As Takaki ushers readers closer to the present, the story becomes inspirational. The Civil Rights revolution that Martin Luther King, Rosa Parks, and thousands of foot soldiers made possible enabled all the previously exiled groups—Blacks, Latinos, Asians, Jews, and others—to demand the fulfillment of the promise the founding documents articulated on their behalf. The United States has a democracy with an unlimited capacity for improvement and growth. Those with seemingly the least justification for believing in the American promise organized to bring it into reality. 

In the revised edition of A Different Mirror: A History of Multicultural America, Takaki writes that in June 1997, he was sitting in his home office when the phone rang. It was Doris Matsui, a member of President Bill Clinton’s staff and the spouse of the then Representative Robert Matsui. She explained that the president planned to give a major speech on race and would like Takaki to help him and his speechwriting team compose it. “He would like to take the national dialogue beyond the black/white binary,” she said. 

Takaki recalled how he and Clinton discussed how it wouldn’t be long before the U.S. population had no clear majority. At the time, just as it is now, many cities were becoming minority-majority. Then, there was a reaction against affirmative action and, perhaps, its sloppy application at times. California was banning racial considerations in admissions at state universities—a move that presaged the Supreme Court’s actions this year. Clinton was determined to find a “mend it, don’t end it” approach, recognizing the problem’s treacherous political shoals. The fight over political correctness presaged today’s angst over “woke.”

On June 14th, 1997, President Clinton delivered the address, “One America in the Twenty-first Century: The President’s Initiative on Race,” to the graduating class of the University of California at San Diego. Incorporating Takaki’s analysis, Clinton told the graduates, “A half-century from now, when your own grandchildren are in college, there will be no majority race in America.” 

To conclude, Clinton asked the graduates to see the high-stakes decision of their future and the future facing their country: “More than 30 years ago, at the high tide of the civil rights movement, the Kerner Commission said we were becoming two Americans, one white, one black, separate but unequal. Today, we face a different choice: will we become not two but many Americas separate, unequal, and isolated? Or will we draw strength from all our people and the ancient faith in the quality of human dignity to become the world’s first truly multiracial democracy?”

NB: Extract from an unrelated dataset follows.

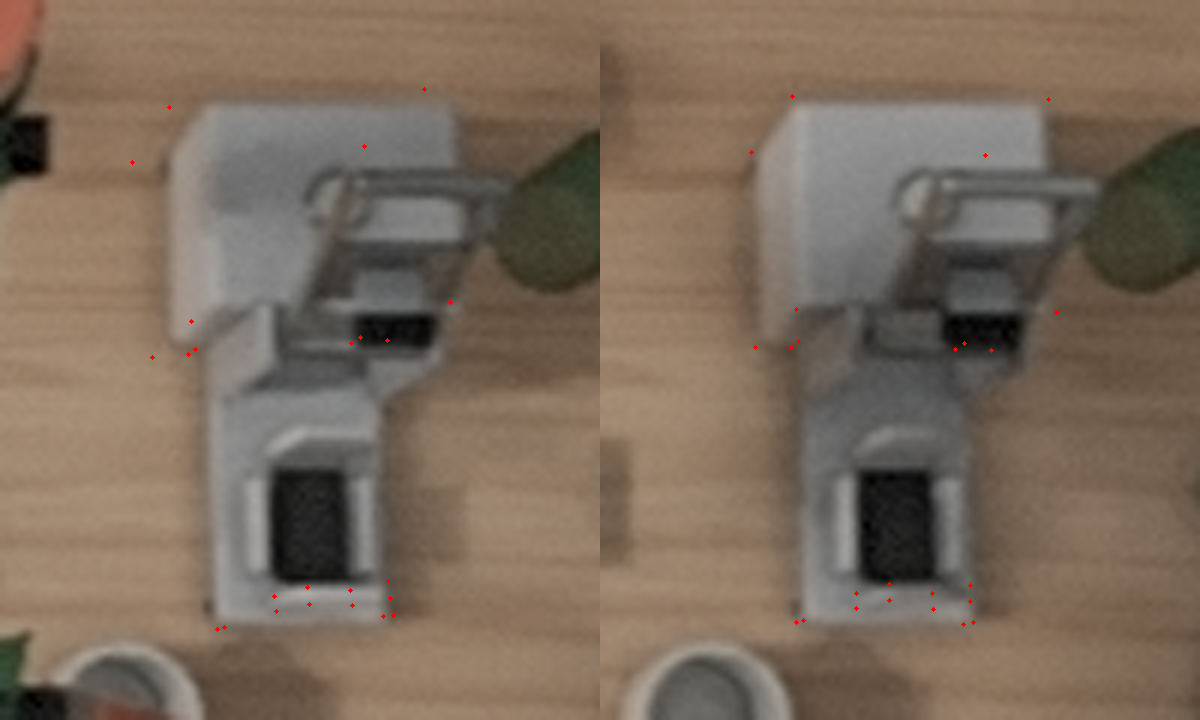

Clinton posed the right question at the right time. Bifurcation was no longer a threat to America. Atomization was.

The same question is on the November ballot. As Americans become more interracial, Vice Harris’s candidacy is an opportunity for a multiracial democracy. Trump’s candidacy is an effort to pull the country back into a dark age of separation, inequality, and isolation. 

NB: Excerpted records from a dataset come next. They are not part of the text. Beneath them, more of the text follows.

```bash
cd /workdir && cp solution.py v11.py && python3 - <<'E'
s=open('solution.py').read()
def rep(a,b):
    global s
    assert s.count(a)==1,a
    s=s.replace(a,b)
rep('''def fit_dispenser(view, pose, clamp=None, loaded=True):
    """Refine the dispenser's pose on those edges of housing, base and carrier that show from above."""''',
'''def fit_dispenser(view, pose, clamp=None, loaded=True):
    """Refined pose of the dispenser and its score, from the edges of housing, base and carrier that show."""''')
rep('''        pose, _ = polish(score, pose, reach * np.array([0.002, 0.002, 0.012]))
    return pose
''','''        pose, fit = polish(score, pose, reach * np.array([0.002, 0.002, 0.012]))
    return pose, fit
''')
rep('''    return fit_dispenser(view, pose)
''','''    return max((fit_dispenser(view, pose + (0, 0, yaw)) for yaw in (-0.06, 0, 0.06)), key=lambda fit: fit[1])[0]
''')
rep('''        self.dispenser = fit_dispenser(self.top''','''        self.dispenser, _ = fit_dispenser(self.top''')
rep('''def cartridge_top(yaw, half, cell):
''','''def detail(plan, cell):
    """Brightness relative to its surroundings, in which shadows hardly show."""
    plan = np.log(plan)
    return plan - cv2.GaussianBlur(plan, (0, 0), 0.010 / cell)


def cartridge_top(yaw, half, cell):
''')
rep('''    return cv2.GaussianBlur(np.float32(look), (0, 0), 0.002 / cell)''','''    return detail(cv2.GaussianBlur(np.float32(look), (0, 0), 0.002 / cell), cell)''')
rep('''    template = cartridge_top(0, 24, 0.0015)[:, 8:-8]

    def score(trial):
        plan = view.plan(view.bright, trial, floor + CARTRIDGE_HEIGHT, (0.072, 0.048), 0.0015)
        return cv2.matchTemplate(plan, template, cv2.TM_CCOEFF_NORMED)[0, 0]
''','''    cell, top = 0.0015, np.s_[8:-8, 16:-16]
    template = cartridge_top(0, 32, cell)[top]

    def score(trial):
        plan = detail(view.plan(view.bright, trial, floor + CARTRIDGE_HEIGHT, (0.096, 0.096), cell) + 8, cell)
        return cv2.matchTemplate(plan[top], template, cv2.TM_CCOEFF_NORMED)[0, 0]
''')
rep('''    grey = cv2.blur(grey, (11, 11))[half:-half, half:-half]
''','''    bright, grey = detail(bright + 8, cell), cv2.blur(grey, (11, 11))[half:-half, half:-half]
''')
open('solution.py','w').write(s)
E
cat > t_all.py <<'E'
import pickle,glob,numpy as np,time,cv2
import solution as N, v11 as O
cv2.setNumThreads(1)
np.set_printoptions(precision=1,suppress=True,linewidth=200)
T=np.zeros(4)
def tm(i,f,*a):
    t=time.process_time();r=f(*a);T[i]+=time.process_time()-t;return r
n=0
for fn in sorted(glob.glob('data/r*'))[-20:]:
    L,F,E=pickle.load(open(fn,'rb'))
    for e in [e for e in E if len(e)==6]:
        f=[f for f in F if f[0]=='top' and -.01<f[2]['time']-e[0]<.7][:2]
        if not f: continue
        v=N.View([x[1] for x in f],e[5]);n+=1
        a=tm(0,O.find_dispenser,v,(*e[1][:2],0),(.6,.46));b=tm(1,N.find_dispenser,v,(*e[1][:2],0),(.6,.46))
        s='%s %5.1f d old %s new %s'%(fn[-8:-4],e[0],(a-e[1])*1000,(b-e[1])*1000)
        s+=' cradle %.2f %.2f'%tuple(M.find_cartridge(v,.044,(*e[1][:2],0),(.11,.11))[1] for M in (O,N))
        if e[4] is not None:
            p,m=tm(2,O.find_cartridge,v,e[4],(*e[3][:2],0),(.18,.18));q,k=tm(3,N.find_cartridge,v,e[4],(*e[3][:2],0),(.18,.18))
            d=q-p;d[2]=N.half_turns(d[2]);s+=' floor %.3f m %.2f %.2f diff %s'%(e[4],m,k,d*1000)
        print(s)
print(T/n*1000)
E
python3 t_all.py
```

Harris herself has broadened her vision of race, moving from the narrow binary of her short-lived, failed 2020 campaign, during which she insinuated that Joe Biden was a racist for opposing school busing programs in the 1970s, and refused to question radical leftist slogans, like “Defund the Police.” 

In her acceptance speech at the Democratic National Convention, Harris embraced her past as a compassionate prosecutor, celebrated the heroic work of black women activists who worked for decades to help make her nomination possible, and bragged about her Indian mother and Jewish husband. She described a country where people of “all races, religions, and creeds” must coalesce to realize their full potential and hailed America as a place where that happens.

Ronald Takaki died at 70 in 2008 by suicide after years of suffering from multiple sclerosis. His work illuminates 2024, and sadly, he never lived to see Barack Obama’s presidency or Harris’s, if there is one. He closed A Different Mirror with a well-known but appropriate quote from Langston Hughes, whose poetic command still reverberates in a country of division with hope for unity: “Let America be America again…Let America be the dream the dreamers dreamed…where equality is in the air we breathe.”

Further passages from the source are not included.